OK, as I think about this I'm actually drawn to #2, server-initiated beacon. The problem with #1 is that let's say clients broadcast beacons, and they hook up with the server, but the server either goes offline or changes its IP address.
When the server is back up and sends its first beacon, all the clients will be notified at the same time to reconnect, and your entire system is back up immediately. With #1, all of the clients would have to individually realize that the server is gone, and they would all start multicasting at the same time, until connected back with the server. If you had 1000 clients and 1 server your network load would literally be 1000x greater than method #2.
I know these messages are most likely small, and 1000 packets at a time is nothing to a UDP network, but just from a design standpoint #2 feels better.
Edit: I feel like I'm developing a split-personality disorder here, but just thought of a powerful point of why #1 would be an advantage... If you ever wanted to implement some sort of natural load balancing or scaling with multiple servers, design #1 works well for this. That way the first "available" server can respond to the client's beacon and connect to it, as opposed to #2 where all the clients jump to the beaconing server.
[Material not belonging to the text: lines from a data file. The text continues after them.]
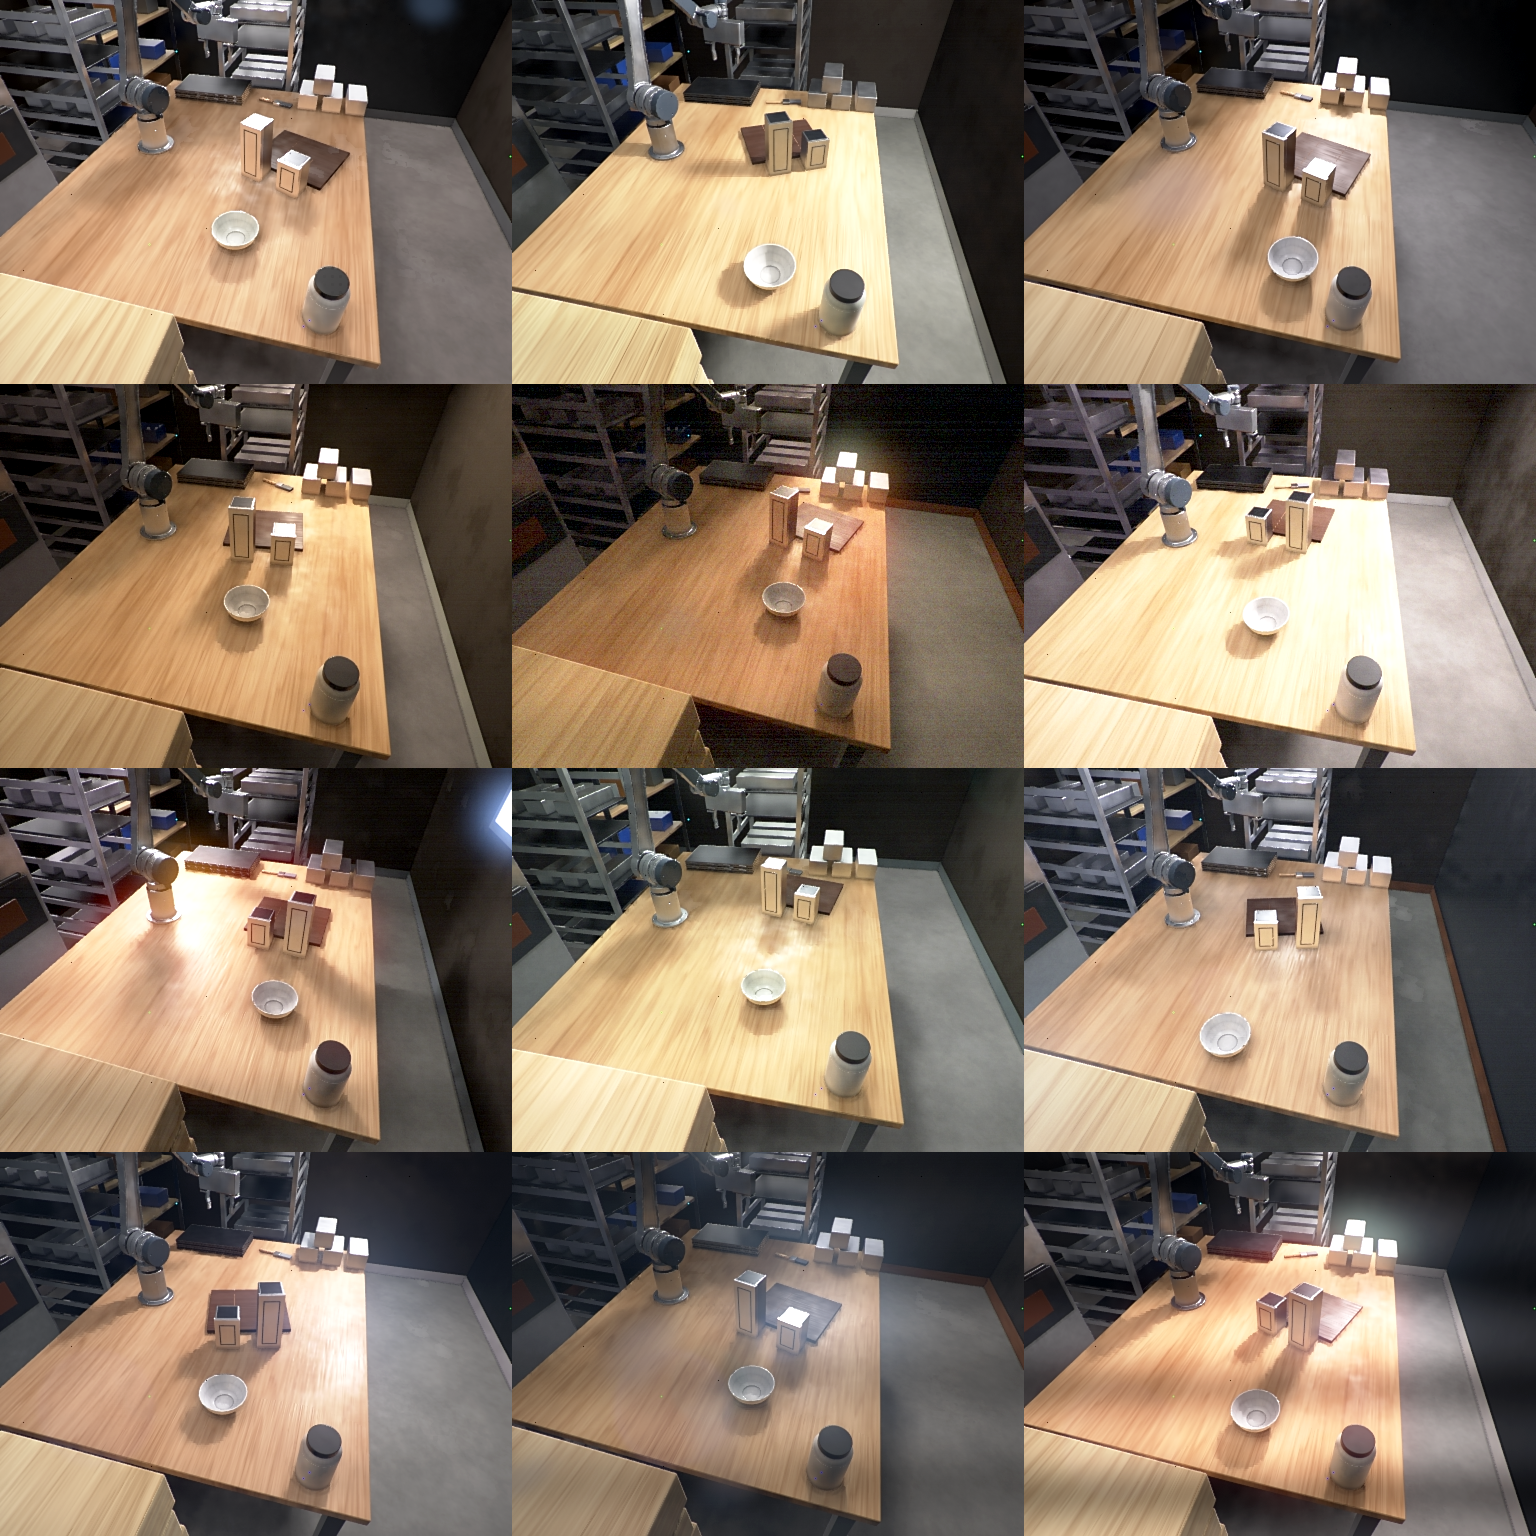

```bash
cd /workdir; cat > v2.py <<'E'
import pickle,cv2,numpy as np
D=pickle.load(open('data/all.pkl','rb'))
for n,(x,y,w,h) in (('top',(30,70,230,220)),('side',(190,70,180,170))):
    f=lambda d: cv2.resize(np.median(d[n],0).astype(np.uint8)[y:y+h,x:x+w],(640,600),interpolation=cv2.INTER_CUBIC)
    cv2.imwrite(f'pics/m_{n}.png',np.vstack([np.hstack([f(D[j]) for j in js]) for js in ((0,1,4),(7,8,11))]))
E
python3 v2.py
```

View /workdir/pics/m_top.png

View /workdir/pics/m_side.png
Your option #2 has a big limitation in that it assumes that the server can communicate more or less directly with every possible client. Depending on the exact network architecture of your operational system, this may not be the case. For example, you may be depending that all routers and VPN software and WANs and NATs and whatever other things people connect networks together with, can actually handle the multicast beacon packets.
With #1, you are assuming that the clients can send a UDP packet to the server. This is an entirely reasonable expectation, especially considering the very next thing the client will do is make a TCP connection to the same server.
If the server goes down and the client wants to find out when it's back up, be sure to use exponential backoff otherwise you will take the network down with a packet storm someday!